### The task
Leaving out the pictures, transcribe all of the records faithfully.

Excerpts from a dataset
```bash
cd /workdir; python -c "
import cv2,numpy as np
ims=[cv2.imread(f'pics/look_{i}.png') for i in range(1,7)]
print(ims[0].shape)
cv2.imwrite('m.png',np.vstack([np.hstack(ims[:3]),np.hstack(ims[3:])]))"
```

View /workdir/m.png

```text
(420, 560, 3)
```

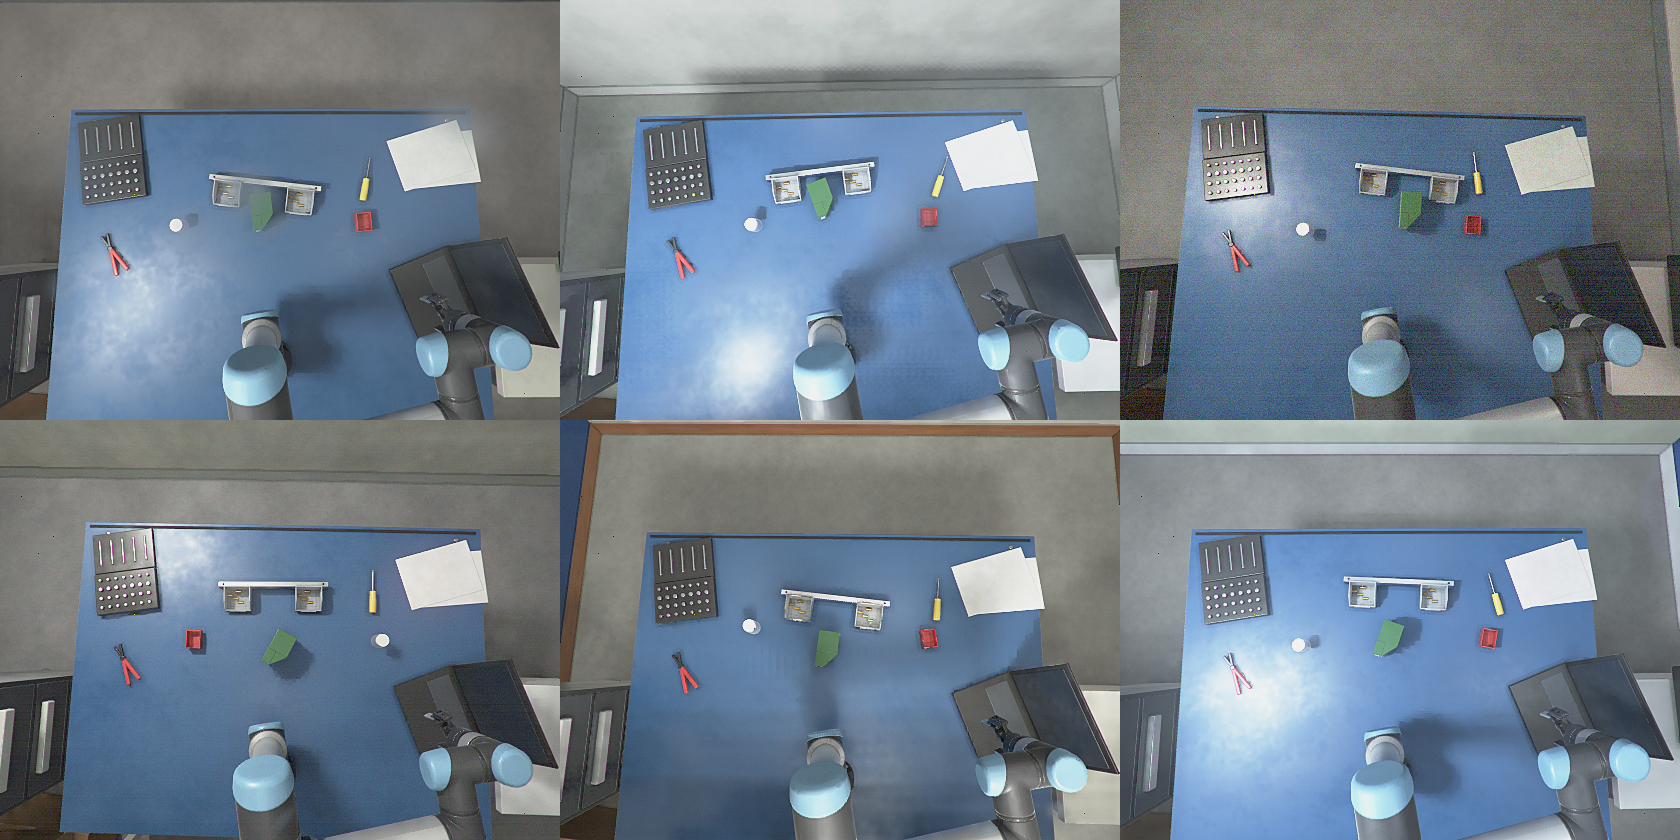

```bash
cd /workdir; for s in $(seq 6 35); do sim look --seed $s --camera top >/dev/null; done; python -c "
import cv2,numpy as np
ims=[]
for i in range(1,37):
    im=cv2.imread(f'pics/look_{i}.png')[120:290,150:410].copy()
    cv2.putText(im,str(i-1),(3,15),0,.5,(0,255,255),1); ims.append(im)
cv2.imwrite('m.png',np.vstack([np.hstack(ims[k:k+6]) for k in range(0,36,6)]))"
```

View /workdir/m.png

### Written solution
```bash
cd /workdir; python -c "
import cv2,numpy as np
ims=[cv2.imread(f'pics/look_{i}.png') for i in range(1,7)]
print(ims[0].shape)
cv2.imwrite('m.png',np.vstack([np.hstack(ims[:3]),np.hstack(ims[3:])]))"
```

View /workdir/m.png

```text
(420, 560, 3)
```


```bash
cd /workdir; for s in $(seq 6 35); do sim look --seed $s --camera top >/dev/null; done; python -c "
import cv2,numpy as np
ims=[]
for i in range(1,37):
    im=cv2.imread(f'pics/look_{i}.png')[120:290,150:410].copy()
    cv2.putText(im,str(i-1),(3,15),0,.5,(0,255,255),1); ims.append(im)
cv2.imwrite('m.png',np.vstack([np.hstack(ims[k:k+6]) for k in range(0,36,6)]))"
```

View /workdir/m.png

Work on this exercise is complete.